- Created: 1947
- Abolished: 1965
- Namesake: Tennant Creek
- Electors: 300 (1947)
- Demographic: Remote

= Electoral division of Tennant Creek =

Electoral division in the Northern Territory, Australia

Tennant Creek was an electoral division of the Legislative Council in Australia's Northern Territory.

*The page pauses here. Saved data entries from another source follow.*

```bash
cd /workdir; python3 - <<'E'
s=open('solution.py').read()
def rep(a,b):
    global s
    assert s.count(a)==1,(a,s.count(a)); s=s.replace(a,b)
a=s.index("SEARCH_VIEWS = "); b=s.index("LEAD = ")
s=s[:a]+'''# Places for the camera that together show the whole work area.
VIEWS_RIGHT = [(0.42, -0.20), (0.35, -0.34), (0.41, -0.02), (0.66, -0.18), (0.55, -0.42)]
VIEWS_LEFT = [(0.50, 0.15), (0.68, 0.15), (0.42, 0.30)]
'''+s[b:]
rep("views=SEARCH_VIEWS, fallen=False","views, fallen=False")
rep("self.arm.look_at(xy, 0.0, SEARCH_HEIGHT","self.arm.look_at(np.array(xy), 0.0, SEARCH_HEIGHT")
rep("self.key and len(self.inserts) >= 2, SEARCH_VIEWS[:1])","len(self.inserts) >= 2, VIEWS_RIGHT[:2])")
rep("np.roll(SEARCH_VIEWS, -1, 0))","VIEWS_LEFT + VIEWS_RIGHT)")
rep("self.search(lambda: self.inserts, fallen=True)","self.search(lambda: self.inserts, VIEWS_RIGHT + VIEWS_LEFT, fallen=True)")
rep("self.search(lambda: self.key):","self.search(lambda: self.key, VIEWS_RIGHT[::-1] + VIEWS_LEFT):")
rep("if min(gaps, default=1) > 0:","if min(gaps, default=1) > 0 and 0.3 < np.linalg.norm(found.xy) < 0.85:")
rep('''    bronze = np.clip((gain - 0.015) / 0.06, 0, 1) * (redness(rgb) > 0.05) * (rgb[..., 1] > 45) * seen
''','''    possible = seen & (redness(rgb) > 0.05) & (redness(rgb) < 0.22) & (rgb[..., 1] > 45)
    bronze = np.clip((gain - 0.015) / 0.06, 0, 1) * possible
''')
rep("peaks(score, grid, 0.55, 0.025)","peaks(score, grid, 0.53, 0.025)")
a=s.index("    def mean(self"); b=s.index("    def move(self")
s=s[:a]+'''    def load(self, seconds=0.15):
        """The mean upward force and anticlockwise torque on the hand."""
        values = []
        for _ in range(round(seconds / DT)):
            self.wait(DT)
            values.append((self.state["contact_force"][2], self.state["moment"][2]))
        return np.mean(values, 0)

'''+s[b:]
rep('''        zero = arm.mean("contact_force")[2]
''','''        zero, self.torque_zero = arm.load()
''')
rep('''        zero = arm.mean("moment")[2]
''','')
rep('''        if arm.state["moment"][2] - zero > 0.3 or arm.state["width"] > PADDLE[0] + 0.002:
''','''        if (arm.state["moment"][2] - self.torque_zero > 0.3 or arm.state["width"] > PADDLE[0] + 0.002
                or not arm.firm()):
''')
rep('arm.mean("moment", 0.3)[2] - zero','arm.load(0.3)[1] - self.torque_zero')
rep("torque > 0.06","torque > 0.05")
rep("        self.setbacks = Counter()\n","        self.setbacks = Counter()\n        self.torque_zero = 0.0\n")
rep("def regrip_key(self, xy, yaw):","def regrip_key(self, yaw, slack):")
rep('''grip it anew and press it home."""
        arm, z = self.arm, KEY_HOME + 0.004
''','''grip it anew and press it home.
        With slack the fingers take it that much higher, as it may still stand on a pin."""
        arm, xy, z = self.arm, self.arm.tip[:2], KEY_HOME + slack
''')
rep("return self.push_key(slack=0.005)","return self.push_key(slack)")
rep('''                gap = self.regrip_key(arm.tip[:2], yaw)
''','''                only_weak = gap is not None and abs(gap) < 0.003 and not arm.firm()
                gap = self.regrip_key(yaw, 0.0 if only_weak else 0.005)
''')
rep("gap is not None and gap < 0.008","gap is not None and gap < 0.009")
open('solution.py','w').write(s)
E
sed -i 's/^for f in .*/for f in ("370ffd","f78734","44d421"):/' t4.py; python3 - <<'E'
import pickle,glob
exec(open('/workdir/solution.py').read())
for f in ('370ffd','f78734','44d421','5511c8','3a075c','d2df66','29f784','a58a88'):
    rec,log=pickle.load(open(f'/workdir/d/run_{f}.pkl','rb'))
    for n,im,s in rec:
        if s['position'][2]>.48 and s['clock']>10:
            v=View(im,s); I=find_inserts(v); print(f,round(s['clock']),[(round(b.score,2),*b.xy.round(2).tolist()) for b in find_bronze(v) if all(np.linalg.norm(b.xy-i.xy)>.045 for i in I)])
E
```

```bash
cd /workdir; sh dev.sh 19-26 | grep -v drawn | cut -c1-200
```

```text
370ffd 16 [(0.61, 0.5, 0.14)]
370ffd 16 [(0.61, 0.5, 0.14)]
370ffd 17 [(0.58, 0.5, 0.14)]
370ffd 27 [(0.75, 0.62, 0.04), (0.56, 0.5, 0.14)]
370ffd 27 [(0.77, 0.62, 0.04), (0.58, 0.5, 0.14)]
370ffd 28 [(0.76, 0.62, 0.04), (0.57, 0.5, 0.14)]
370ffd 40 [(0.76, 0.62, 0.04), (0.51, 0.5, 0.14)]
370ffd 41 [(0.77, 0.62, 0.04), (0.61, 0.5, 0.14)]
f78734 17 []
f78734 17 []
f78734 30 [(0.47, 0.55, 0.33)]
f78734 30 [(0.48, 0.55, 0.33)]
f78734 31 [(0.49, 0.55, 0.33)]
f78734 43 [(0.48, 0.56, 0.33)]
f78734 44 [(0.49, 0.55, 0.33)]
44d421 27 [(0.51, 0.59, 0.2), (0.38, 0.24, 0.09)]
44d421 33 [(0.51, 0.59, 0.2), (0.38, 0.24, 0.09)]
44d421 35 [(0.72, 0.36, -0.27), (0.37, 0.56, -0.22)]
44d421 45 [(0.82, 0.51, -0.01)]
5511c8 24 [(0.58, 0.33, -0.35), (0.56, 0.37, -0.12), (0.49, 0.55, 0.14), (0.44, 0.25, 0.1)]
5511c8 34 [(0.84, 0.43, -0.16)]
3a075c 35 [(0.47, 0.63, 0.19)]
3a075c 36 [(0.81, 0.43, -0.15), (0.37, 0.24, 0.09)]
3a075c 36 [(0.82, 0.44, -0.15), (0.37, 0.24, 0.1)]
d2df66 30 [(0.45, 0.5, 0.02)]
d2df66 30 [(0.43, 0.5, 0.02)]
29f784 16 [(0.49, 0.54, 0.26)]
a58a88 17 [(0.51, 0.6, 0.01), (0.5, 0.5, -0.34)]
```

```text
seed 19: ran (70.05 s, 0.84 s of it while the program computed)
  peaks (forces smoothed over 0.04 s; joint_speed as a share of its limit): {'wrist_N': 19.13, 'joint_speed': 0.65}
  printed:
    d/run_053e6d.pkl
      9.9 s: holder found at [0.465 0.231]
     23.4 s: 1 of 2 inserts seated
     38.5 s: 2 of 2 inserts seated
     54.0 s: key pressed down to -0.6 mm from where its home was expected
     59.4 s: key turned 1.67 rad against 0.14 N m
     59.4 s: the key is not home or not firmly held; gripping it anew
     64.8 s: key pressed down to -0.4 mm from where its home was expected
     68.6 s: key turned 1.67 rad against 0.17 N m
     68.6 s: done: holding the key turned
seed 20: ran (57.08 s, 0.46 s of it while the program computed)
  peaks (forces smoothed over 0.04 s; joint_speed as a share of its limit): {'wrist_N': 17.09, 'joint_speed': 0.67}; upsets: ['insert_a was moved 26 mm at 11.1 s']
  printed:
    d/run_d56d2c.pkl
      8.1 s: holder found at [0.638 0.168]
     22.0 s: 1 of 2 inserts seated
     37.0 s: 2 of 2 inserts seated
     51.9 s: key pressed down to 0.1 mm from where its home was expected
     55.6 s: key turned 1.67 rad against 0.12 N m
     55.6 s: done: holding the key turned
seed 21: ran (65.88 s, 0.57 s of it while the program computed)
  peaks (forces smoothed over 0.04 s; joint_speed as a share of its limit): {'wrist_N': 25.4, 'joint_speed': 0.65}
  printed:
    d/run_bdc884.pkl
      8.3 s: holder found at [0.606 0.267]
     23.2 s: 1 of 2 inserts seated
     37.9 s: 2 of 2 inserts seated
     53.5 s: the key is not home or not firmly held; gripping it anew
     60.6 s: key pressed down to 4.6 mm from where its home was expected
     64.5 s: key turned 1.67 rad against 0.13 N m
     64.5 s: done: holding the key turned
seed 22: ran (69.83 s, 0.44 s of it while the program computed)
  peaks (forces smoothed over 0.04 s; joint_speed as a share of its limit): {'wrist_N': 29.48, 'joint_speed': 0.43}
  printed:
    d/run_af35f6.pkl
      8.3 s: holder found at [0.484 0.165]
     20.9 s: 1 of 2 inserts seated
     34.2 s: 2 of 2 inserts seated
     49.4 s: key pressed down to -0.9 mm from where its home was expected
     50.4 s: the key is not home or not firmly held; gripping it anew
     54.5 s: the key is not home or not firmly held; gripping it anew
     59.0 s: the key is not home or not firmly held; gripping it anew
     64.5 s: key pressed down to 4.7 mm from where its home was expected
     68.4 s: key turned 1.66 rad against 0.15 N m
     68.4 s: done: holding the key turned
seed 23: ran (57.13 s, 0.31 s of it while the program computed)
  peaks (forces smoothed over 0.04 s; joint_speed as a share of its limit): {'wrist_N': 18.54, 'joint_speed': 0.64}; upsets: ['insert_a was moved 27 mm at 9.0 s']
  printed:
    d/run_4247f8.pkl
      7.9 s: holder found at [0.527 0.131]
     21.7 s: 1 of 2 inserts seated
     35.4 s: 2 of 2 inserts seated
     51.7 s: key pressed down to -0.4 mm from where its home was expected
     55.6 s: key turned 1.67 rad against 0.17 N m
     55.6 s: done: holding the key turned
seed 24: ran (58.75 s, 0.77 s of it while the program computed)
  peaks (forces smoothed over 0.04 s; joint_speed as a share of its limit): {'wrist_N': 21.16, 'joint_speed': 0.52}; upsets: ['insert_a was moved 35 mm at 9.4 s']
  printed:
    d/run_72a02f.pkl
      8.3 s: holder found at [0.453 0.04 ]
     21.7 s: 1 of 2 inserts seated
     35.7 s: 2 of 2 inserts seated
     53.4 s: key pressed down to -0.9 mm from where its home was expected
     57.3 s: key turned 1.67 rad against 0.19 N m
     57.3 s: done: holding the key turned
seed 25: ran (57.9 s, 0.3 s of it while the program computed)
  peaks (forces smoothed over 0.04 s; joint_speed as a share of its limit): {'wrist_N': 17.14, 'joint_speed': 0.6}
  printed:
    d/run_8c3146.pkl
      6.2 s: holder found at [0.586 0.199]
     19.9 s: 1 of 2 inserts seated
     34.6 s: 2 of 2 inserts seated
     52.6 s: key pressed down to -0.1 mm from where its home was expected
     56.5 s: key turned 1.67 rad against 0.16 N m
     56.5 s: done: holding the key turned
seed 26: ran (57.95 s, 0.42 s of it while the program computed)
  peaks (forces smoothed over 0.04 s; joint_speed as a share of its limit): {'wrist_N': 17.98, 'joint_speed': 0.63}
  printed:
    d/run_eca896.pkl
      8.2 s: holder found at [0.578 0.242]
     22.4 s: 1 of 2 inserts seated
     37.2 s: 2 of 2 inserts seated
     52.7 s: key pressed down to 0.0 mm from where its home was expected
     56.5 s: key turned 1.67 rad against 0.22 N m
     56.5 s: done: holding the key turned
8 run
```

The electorate was abolished ahead of the 1965 election.

==History==
The electorate, named after the town of Tennant Creek, was one of the original single-member seats at the Legislative Council's formation in 1947, with Victor Webster elected as the seat's first member.

On 17 May 1950, Webster resigned after losing his job as a medical officer with the federal Department of Health when the Chifley government was defeated at the 1949 federal election, and having to leave the Territory. On 16 November 1950, Administrator Arthur Driver appointed John Higgins as his replacement, ignoring Charles Priest who had contested the seat against Webster at the 1949 election.

Higgins was defeated by Len Purkiss at the 1951 election.

At the 1958 by-elections, Tennant Creek was the only seat contested, with Purkiss re-elected with an increased majority.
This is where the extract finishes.